Question

I'm trying to figure out if a decision taken in a company (offering discounts for specific products) is successful or not. I have done some research and saw that A/B testing might be a way to do this but A/B tests can only be carried out having 2 groups (control and experiment), and in this case all I have is past and "after the decision" data.

Can the statistics behind AB testing be used in this case?

The data I have is in the for of sales per day per article only for one company before and after the decision (only one decision).

Example:

sales for articles X and Y from the 2016-01-01 to 2016-02-01. The decision was to lower discounts on articles A and B on 2016-01-15, so I want to know if sales decreased or not after this decision.

Was it helpful?

Solution

You could use time series approach to model the "what if not" scenario and compare it with your values after the new program introduction. Check the causal_impact packet from Google and you might also find helpful this tutorial for probabilistic programming. http://nbviewer.jupyter.org/github/CamDavidsonPilon/Probabilistic-Programming-and-Bayesian-Methods-for-Hackers/blob/master/Prologue/Prologue.ipynb

OTHER TIPS

You are trying to determine if some event/treatment (i.e. going on sale) has a significant effect on sales of some product_x. An A/B test is appropriate to answer this question if you have both test and control groups.

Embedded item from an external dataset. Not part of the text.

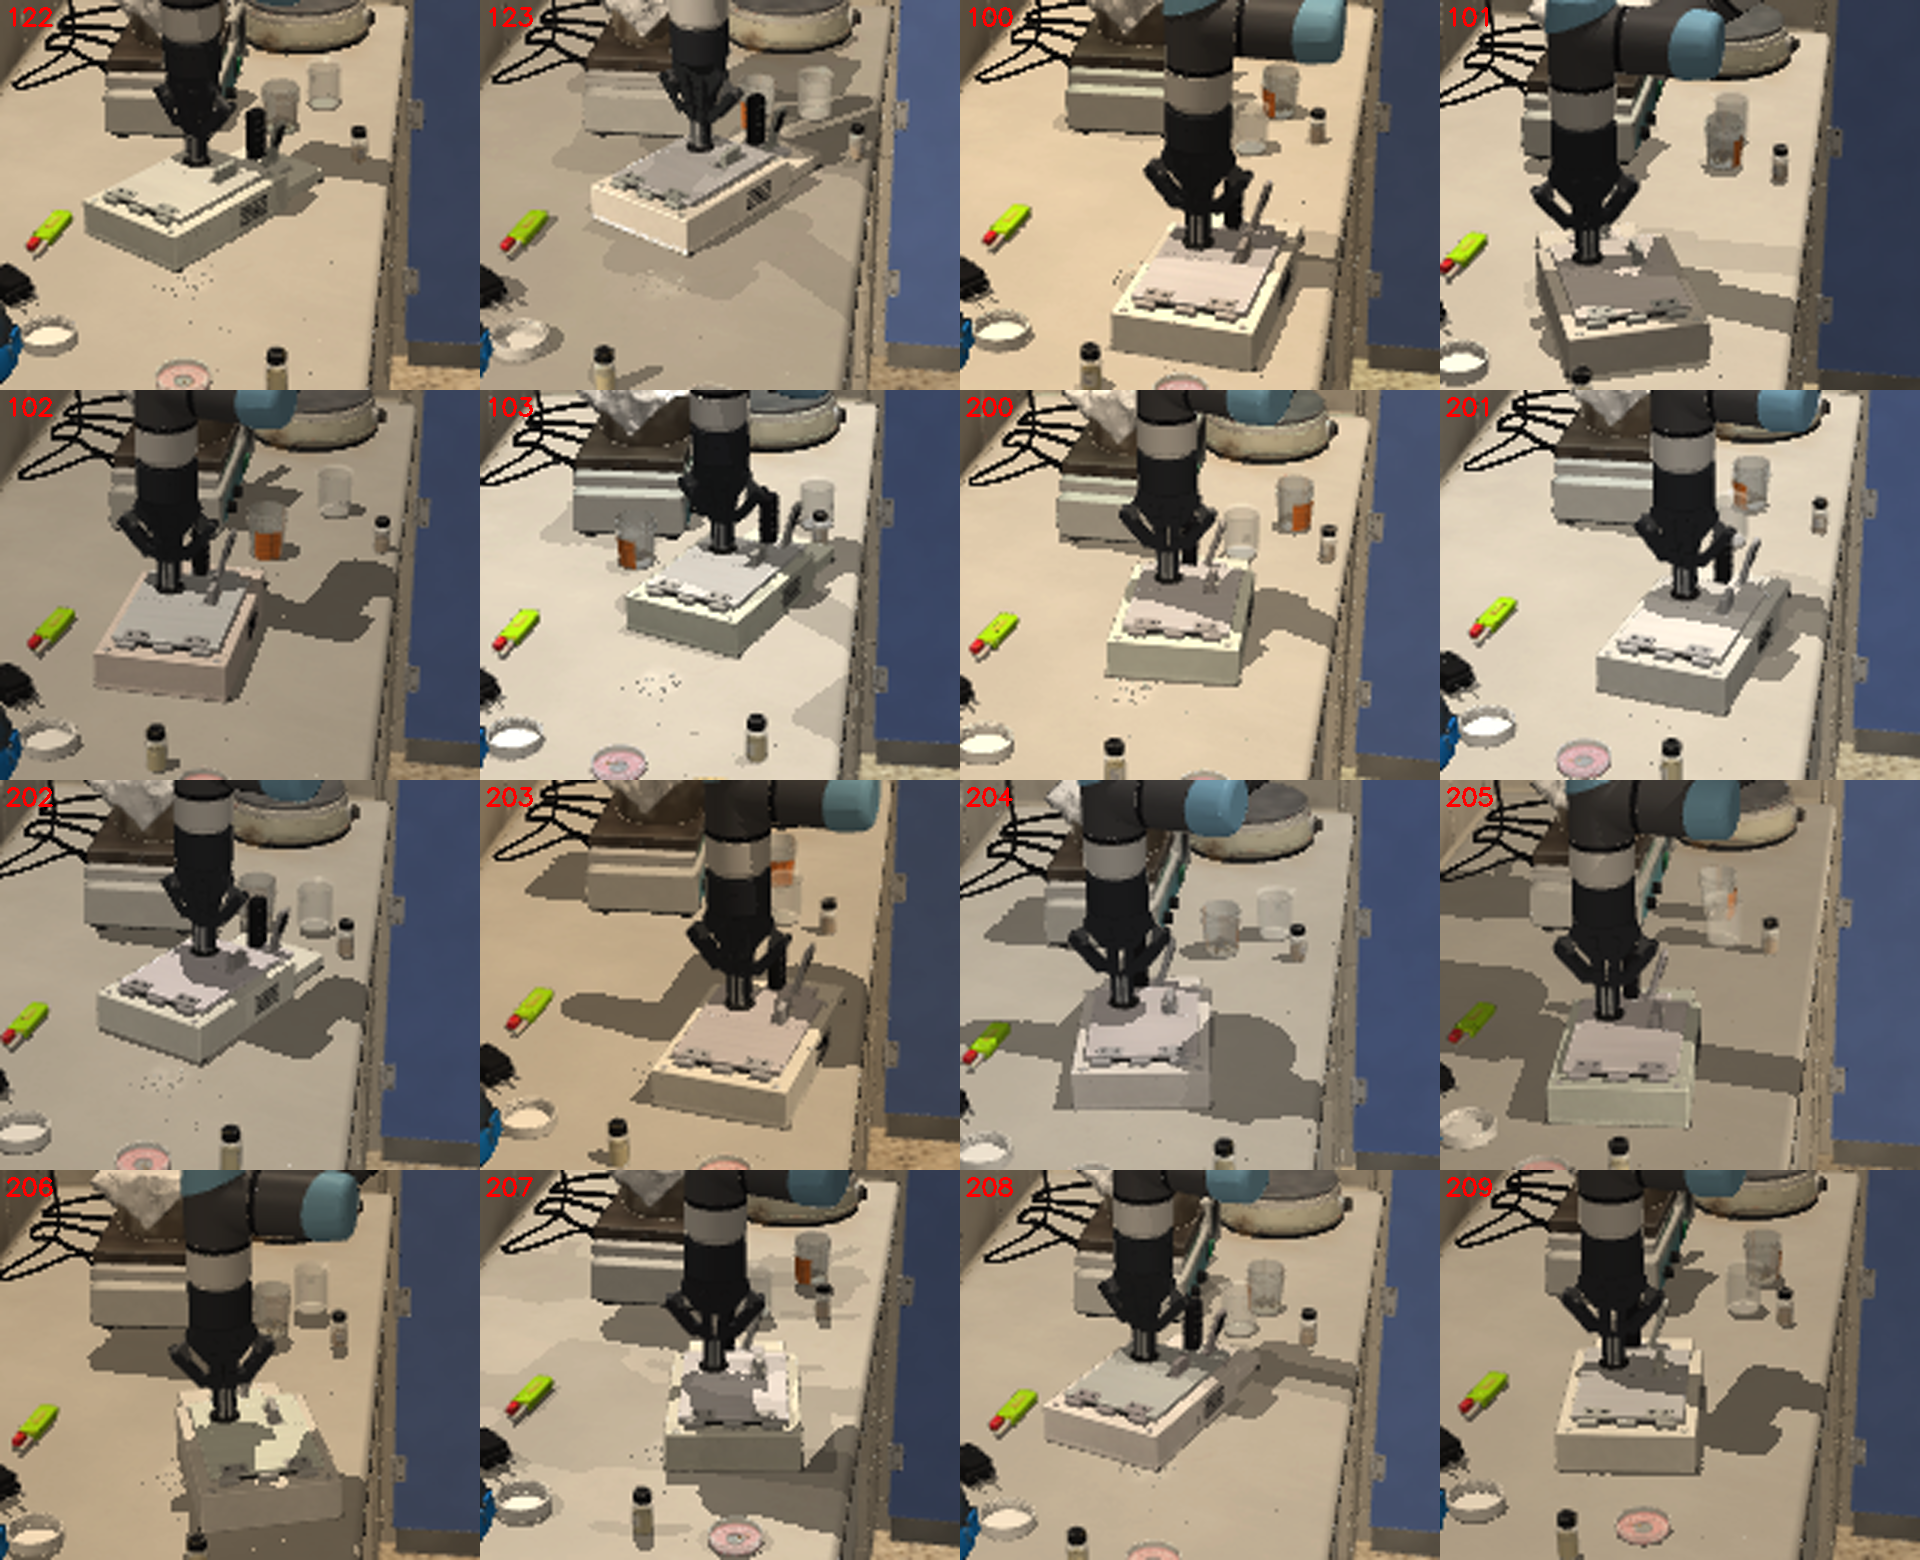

Given: (T)est and (C)ontrol groups, where O1 = observation 1, a baseline measurement of normalized sales (i.e. average sales of product_x over some pre-defined time period) and O2 = after treatment measure of normalized sales. Between the first and second observation/measurement, T are given experimental treatment X.

Typical experimental design -

T: O1 X O2

C: O1 . O2

From the OP's description it sounds as if you don't have an adequate control group - although not ideal, it is possible to create control-like groups after the fact (sometimes you can use packages to help create matching control groups after the fact e.g., {optmatch}). In your case, is it possible to get sales data from a similar store to the one you are studying, but one which did not have the sale on product_x? If so, this may be adequate as a control group.

From your description, however, it sounds like you have a pre-test post-design:

Given: (T)est group with treatment X and normalized sales before and after the event

-----time----->

T: O1 X O2

With this design, the primary threat to validity is lack of an adequate control group to ensure that any observed effect is actually due to the experimental treatment (i.e. the Sale). For example, if you observe an increase in over all sales of product_x from the pre to the post-sale period, this finding is consistent with your original hypothesis (A Sale will increase overall sales of product_x), but it is also consistent with some sort of temporal effect that happens to correlate with sales (e.g. seasonality effects, where product sales increase during certain time periods like the holiday season).